Patients and Methods
Forty-four eyes of 44 type-2 diabetic patients with mild non-proliferative diabetic retinopathy and 30 eyes of 30 age-matched healthy controls were imaged using OCTA to quantify microvascular changes and the FAZ quantitative parameters (area, perimeter, and circularity index); the values of patients and controls were then compared.
Results
Macular vessel density, perfusion index, and circularity index values were reduced and positively correlated with visual acuity in patients (15.4 ± 2.6, 38.0 ± 6.7, 0.6 ± 0.06 and p = 0.003, 0.001, and 0.003, respectively). However, FAZ area and perimeter were found to be larger in patients than controls (0.30 ± 0.08, 2.5 ± 0.3 and p < 0.001).
Conclusion
OCTA quantified vessel density and perfusion density were found to be correlated with visual acuity and FAZ parameters in patients with early NPDR; this could help in detecting early disease progression and modifying treatment decisions.
Keywords: diabetic retinopathy, foveal avascular zone, optical coherence tomography angiography, vessel density, perfusion density
Introduction
Patients with poorly controlled diabetes mellitus are vulnerable to developing diabetic retinopathy (DR), with the retinopathic changes being presented by retinal microvascular pathological changes. Visual impairment due to retinopathic changes badly affects patients’ life quality, disease management, overall life expectancy, and incidence of other diabetic complications.1,2 Basic microvascular pathological changes occurring in DR are basement membrane thickening, damaged endothelium and selective pericyte loss.3
Patients with type-2 diabetes mellitus and early NPDR changes have decreased retinal blood flow, suggesting that retinal microvasculature becomes impaired even earlier than any clinically detectable signs of DR.4
Fundus fluorescein angiography (FFA) has been the cornerstone for fundus imaging, providing two-dimensional images of the superficial retinal vessels located in the nerve fiber and ganglion cell layers. Deeper retinal vessels and capillaries remain invisible and hence could not be conclusive to detect early pathological changes.5
Optical coherence tomography angiography OCTA, an intensity-based technique, enables visualization of the choroidal and retinal microvascular using the split-spectrum amplitude-decorrelation angiography (SSADA) algorithm.6,7
Unlike FFA, OCTA simultaneously visualizes retinal vasculature and microstructure in a three-dimensional, depth-resolved fashion without dye injection.8 It provides high resolution volumetric angiograms of individually segmented retinal vascular plexuses separately.9
The current study evaluated the OCTA-documented quantitative FAZ changes and their correlation with macular microvascular changes and visual acuity in diabetic patients with early/mild non-proliferative retinopathic changes who were compared to healthy volunteers.
Patients and Methods
Study Design
Cross-sectional case control study conducted in a tertiary eye center.
Study Population
The current study included 74 eyes of 74 participants.
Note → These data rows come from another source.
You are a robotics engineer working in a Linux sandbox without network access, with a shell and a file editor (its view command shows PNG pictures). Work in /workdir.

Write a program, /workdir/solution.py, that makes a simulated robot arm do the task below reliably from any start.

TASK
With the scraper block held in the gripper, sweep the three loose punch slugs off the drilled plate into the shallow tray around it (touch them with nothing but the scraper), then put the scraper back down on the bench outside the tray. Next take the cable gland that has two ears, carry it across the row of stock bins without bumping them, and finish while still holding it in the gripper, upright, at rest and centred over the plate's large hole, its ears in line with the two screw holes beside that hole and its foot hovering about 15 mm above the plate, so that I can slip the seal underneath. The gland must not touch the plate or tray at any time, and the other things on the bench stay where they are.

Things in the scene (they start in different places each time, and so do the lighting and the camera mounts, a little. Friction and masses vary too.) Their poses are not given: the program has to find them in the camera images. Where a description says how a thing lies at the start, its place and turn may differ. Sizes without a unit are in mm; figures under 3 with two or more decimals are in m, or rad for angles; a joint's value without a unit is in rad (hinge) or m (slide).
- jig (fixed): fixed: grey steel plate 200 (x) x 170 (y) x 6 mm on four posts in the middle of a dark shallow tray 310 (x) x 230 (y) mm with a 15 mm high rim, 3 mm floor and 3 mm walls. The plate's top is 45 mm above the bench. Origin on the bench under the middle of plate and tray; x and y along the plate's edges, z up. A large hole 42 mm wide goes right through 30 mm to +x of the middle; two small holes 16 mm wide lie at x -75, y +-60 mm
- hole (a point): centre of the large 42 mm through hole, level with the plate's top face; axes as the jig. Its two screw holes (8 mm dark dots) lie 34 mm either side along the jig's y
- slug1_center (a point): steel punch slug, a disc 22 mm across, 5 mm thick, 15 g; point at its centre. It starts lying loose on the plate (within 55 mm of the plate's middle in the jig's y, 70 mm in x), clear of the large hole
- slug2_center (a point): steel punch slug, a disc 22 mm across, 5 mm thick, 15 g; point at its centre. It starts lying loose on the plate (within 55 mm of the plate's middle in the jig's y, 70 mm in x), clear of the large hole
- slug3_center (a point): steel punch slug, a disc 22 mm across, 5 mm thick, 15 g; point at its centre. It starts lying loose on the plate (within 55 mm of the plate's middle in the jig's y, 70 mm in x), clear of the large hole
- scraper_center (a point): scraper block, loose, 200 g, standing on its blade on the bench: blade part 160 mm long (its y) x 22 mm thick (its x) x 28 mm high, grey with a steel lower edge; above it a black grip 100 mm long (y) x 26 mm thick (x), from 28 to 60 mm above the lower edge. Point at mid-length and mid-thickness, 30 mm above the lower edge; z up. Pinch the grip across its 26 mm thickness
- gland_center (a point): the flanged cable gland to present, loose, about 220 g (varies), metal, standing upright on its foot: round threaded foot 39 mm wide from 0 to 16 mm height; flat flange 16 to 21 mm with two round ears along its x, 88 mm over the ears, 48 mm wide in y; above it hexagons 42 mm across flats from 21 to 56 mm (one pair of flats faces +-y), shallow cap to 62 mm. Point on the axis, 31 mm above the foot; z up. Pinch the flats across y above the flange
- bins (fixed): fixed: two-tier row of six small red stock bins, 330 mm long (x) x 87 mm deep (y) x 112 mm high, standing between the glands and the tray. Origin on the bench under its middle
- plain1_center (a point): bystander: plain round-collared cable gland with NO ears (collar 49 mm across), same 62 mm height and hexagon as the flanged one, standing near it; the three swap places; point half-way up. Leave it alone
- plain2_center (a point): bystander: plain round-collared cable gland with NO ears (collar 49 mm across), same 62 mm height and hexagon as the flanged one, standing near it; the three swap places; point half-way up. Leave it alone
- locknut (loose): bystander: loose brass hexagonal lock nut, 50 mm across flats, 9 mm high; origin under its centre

Study subjects were allocated into two groups: 44 eyes of 44 treatment-naïve patients having mild diabetic retinopathy, defined as having microaneurysms, few retinal dot-hemorrhages or hard exudates, in accordance with the severity scale used in the Early Treatment Diabetic Retinopathy Study;10 and 30 eyes of 30 age-and gender-matched healthy controls. Patients included were of both genders, having early/mild non-proliferative DR and excluding those having clinically significant DME or defined in OCT B-scans; age range was 30–60 years. Exclusion criteria were those with opaque ocular media, refractive error ≥ 5 diopters, co-existent age-related macular degeneration (AMD), inflammatory retinal disorder, macular scarring, cases with history of anti-VEGF injection and previous laser photocoagulation to the macula, retinal vascular occlusion, or previous ocular surgery.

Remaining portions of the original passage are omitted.